Прошло время. Однажды я оставила Игоря Васильевича в санатории «Ниж­няя Ореанда» и, по приказу начальника, вернулась на работу в Москву. Через некоторое время узнала, что Игорь Васильевич вспомнил про Архипо-Осиповку и решил съездить туда. Не знаю, был ли в курсе планов Курчатова лечащий врач и главный врач санатория, но разрешить такую поездку Игорю Васильевичу было безумием! Ведь нужно было из Крыма переплыть на пароходе в Сочи, потом проехать трудной дорогой через Туапсе в Архипо-Осиповку. Физически совер­шить это было очень трудно. Поездка утомила Игоря Васильевича, но он ею насладился, познакомился с рыбаками, вкушал с ними необыкновенно вкус­ную уху. Игорь Васильевич не любил ходить одними дорогами. Однообразие и шаблон его утомляли.

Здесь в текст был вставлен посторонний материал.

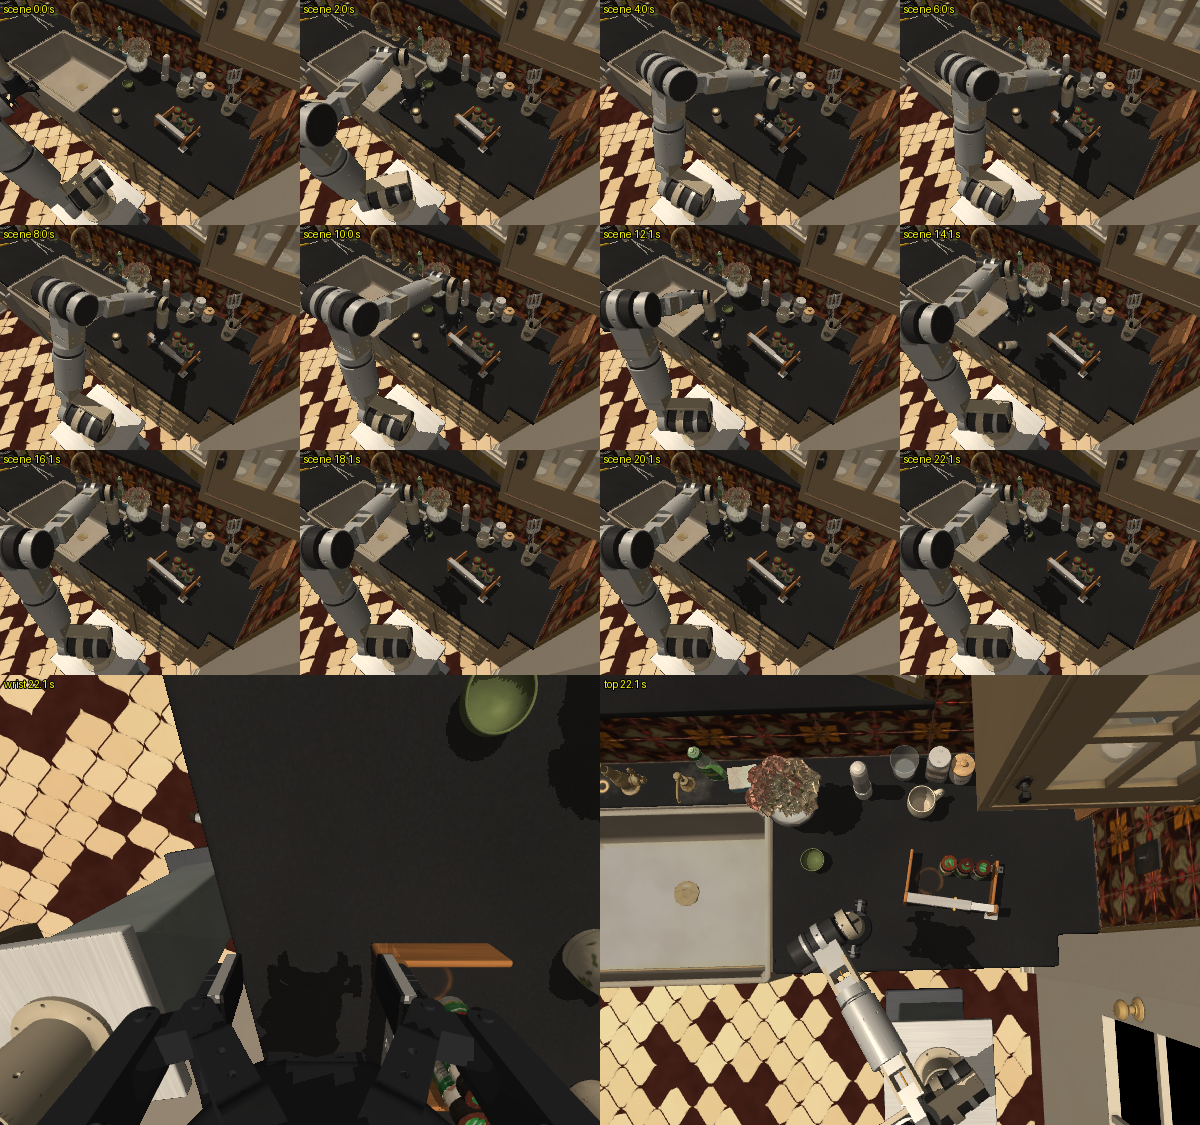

Он обожал природу, чувствовал ее, наверное, как художник! Однажды, бу­дучи в Гаграх, мы зашли в санаторий «Украина». Там отдыхал брат Марины Дмит­риевны Кирилл Дмитриевич Синельников с женой — большой друг Игоря Василь­евича, украинский физик. В парке, где мы гуляли, цвели роскошные розы, и мне очень понравилась одна — пунцово-красная. Я не могла совладеть с соблазном и сорвала ее. Когда Игорь Васильевич увидел у меня эту розу, он рассердился. Взгляд его стал колючим. Он сказал: «Вы подержите полчаса эту розу, она завя­нет, и Вы выбросите ее. Зачем же Вы это сделали, как нехорошо!» С тех пор я не позволила себе сорвать ни одного цветка, кроме полевого. Когда у меня появля­лось желание иметь красивый цветок в руках, передо мной всегда вставал серди­тый образ Игоря Васильевича. Припоминаю, как он любовался тюльпанами в Адлере. Они были разные, и он долго сидел рядом и гулял вокруг них.

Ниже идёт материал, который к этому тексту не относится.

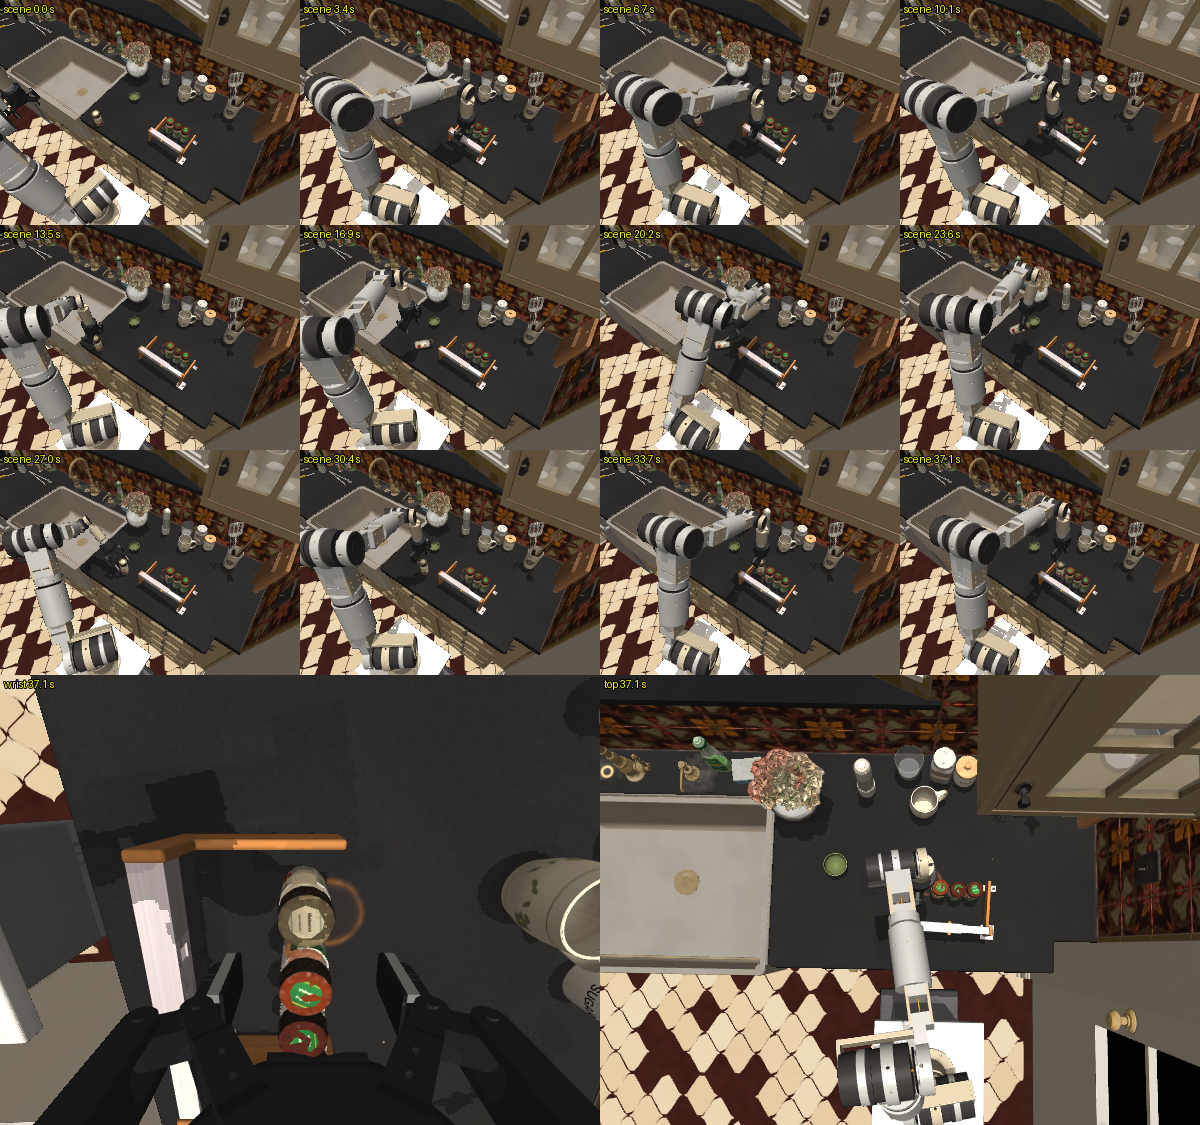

Игорь Васильевич никогда не говорил со мною о работе, о трудностях. Он не был, как другие больные. Мне он рассказывал что-нибудь смешное, просил рассказывать, в свою очередь, и меня.

И вот в 57 лет его жизнь оборвалась. Оборвалась внезапно, без предсмерт­ных страданий и агонии! Придется об этом написать мне, хотя это и нелегко!

Умер он неожиданно, в воскресенье 7 февраля 1960 г., в санатории «Барви­ха». Консилиум в четверг ему рекомендовал двухнедельный отдых в санатории «Сосны». Он охотно согласился. После консилиума попросил меня довести его до «вертушки» в кабинет главного врача. Главный врач Мироненко И.С. вы­шел. Я тоже хотела выйти, но он удержал меня, дал мне прочитать рукопись своей статьи. Разговаривал он, наверное, 10 минут. Я внимательно читала, не обращая внимания, с кем и о чем он говорил. Потом он сказал, что завтра они с Митькой (Д.С. Переверзевым) идут в Консерваторию слушать музыку, жаль, что Марина Дмитриевна не здорова. И попросил меня навестить ее. Это были его последние слова, услышанные мною с глазу на глаз! Чувствовал он себя хорошо, ни на что не жаловался, был только утомлен. Установленного врачеб­ного режима ему все же не удавалось выполнять, после длительного перерыва он стал покуривать. Об этом я уже узнала после его смерти.

В субботу Марина Дмитриевна разыскала меня по телефону, сказала, что Игорь Васильевич очень взволнован, возбужден. Вам бы надо повидать его. Ра­зыскиваю его по всем доступным мне телефонам, нахожу, предлагаю свои услу­ги. Но он говорит, что «очень занят», что «увидимся только в понедельник», и пропел мне в телефонную трубку романс Глинки: «Слышите, как мне хорошо!» 7 февраля, в воскресенье, он был на даче в Успенском. В полдень, в 12 часов, у него должно было состояться совещание, а утром он поехал в «Барвиху» к Харитону. Они беседовали с ним, сидя на скамейке, видимо, обсуждали свои дела. Игорь Васильевич внезапно побледнел, запрокинул голову. Окончилась жизнь, даже без вскрика, без звука.

 

Записано 12 декабря 1970 г.

 

Источник: Курчатов в жизни:письма, документы, воспоминания (из личного архива)/Автор составитель Р.В. Кузнецова. — М.:РНЦ «Курчатовский институт», 2007. с. 550-556. Тираж 200 экз.